The first value in the Agile Manifesto states “Customer Collaboration over Contract Negotiation”. Instead of adopting a win-lose attitude toward procurements, buyer and seller should adopt a collaborative approach based on shared-risk-reward leading to a win-win situation.
Waterfall vs Agile Contracts
|Fixed scope; time and cost are estimated
|Flexible scope; fixed time and cost
|Requirements and end product are clearly defined
|Requirements and product evolve with time
|Delivery at the end
|Continuous delivery throughout the project
|Changes are tightly controlled
|Changes are welcome even late
|Strictly follow the contract
|Rewards based on effort instead of value
|Pay for value instead of effort
|Focuses on processes instead of vision
|Shares vision, not process
|Assumes lack of trust between parties
|Assume parties act in good faith
|Discourages continuous improvement and limits innovation
|Rewards the contractor for increased efficiency
Examples of Agile Contracts
Instead of locking all the terms in a single big contract, parties can achieve more flexibility by using multiple contracts for different aspects of the project.
- Fixed items (e.g., warranties, arbitration) can be locked in a master agreement.
- Subject to change items (e.g., product description, service rates) can be added to a schedule of services.
- Dynamic items (e.g., scope of work, schedule, budget) can be added to the statement of work.
Emphasize Value Delivery
About 80% of the value comes from about 20% of the features. Traditional contracts have milestones or phase-gate based deliverables that limit the use of feedback to improve the product. Instead, if the payment terms are tied to value-delivery it provides for an opportunity to prioritize the highest-value features, and end the contract early if the project runs out of budget.
Money for Nothing, Change For Free
Money for nothing is a fair way to end the contract early if the value has been delivered. For example, a customer may decide to end the contract when 80% of the value has been delivered, and in return pay the seller a percentage of the remaining budget as compensation. In other words, the customer and seller split the remaining budget say in a 80:20 ratio i.e. the seller gets 20% money for nothing, while customer saves 80% of the remaining budget on features that were probably never going to be used. As a bonus, the project gets completed early.

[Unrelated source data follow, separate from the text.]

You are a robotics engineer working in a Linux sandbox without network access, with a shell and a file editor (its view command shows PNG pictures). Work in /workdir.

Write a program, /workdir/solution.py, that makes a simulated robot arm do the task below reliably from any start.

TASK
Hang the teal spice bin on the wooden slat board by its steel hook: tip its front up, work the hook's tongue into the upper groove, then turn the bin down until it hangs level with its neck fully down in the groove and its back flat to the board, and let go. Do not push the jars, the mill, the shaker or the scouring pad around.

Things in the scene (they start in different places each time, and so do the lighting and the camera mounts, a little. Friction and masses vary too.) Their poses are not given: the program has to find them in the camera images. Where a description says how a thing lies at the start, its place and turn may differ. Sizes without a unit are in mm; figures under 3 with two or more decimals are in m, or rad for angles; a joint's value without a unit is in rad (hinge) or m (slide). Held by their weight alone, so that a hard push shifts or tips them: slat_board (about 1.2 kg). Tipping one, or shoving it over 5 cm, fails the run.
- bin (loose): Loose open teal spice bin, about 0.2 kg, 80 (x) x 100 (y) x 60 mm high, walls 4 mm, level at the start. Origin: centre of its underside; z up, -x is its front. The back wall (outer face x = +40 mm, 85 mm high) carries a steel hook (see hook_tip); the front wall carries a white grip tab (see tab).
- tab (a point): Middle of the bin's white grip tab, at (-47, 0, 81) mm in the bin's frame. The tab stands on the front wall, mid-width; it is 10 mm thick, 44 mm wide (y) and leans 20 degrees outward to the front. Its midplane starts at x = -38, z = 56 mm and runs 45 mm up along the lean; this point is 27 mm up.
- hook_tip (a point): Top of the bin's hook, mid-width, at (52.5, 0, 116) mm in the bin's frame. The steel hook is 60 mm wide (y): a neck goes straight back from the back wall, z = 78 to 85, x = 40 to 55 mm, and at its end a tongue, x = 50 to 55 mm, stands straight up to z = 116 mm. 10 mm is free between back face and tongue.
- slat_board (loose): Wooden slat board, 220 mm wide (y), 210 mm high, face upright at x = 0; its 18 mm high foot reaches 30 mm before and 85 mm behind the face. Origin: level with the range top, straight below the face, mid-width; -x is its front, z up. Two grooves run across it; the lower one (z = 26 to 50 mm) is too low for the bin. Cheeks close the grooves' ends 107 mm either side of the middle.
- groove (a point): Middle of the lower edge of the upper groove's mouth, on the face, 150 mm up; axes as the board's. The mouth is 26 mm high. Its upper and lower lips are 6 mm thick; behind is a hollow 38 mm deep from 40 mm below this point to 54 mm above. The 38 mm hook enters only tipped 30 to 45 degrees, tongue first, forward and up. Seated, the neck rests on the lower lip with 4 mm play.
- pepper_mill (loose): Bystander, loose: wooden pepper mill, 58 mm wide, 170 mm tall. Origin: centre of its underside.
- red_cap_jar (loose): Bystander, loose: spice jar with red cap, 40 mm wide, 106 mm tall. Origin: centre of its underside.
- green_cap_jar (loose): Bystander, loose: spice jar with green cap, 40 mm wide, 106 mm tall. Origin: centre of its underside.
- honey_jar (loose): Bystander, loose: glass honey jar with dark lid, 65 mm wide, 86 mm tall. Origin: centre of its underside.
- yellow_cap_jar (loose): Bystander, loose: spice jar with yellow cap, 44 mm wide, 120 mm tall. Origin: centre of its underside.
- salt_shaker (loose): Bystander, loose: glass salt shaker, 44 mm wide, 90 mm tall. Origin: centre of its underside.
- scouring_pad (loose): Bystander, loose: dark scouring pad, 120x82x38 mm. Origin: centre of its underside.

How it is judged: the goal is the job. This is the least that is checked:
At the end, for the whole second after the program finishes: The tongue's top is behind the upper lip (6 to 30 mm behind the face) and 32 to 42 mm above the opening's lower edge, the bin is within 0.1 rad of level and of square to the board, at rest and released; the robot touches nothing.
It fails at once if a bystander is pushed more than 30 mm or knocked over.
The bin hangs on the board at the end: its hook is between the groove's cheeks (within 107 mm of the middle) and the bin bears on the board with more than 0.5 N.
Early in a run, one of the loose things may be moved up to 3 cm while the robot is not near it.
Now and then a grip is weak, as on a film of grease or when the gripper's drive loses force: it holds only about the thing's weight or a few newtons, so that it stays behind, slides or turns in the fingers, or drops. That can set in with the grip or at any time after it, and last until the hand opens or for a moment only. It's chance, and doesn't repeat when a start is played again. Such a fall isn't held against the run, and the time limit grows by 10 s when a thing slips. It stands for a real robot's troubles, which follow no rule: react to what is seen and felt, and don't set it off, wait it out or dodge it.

Change for free implies scope can be changed without worrying about scope creep. It allows for low-priority features to be replaced with high-priority features of the same value (effort) at the end of an iteration. For example, a customer may replace 3 small features amounting to 5 days of effort, with a single higher priority features that amounts to the same effort.
Graduated Fixed Price Contract
In this model, the customer pays the seller a standard rate if the contract gets delivered on time. But if the contract is delivered early, the seller gets paid at a higher rate. The customer is happy because the contract is completed early, and they might pay less money overall. The seller is also happy because they get a higher margin from the contract. On the other hand, if the seller delivers late, they get paid at a lower rate. Both parties are somewhat unhappy in this case. The customer is unhappy because the contract is late, and they might end up paying more overall. The seller is unhappy because their profit margin is reduced. Therefore, this type of contract incentivizes higher efficiency on the part of the seller.
Fixed Price Work Packages
Instead of estimating the all the work into a single fixed price contract, the work is split into smaller deliverables called work packages. The estimation is done at the individual work package level. This approach mitigates the risk of overestimation or underestimation at the beginning of the contract. The seller also has the option to reestimate the remaining work as they gain more experience and insight during the course of the project. This reduces the need for the seller to build additional contingency in their estimates, and generally results in lower contract cost. If a work package’s estimate goes up, it’s easy to identify the reason and request for additional budget.
Agile contracts are based on collaboration and trust. They promote transparency and include the provision to inspect and adapt the work. Sellers get the flexibility to revise their estimates during the course of the contract, and do not need to build contingency in their estimates. Customers get the option to re-prioritize work, request changes, provide feedback, and end the contract early when adequate value has been delivered. Sellers can play their part by delivering early and often, and customers play do their part by providing frequent feedback.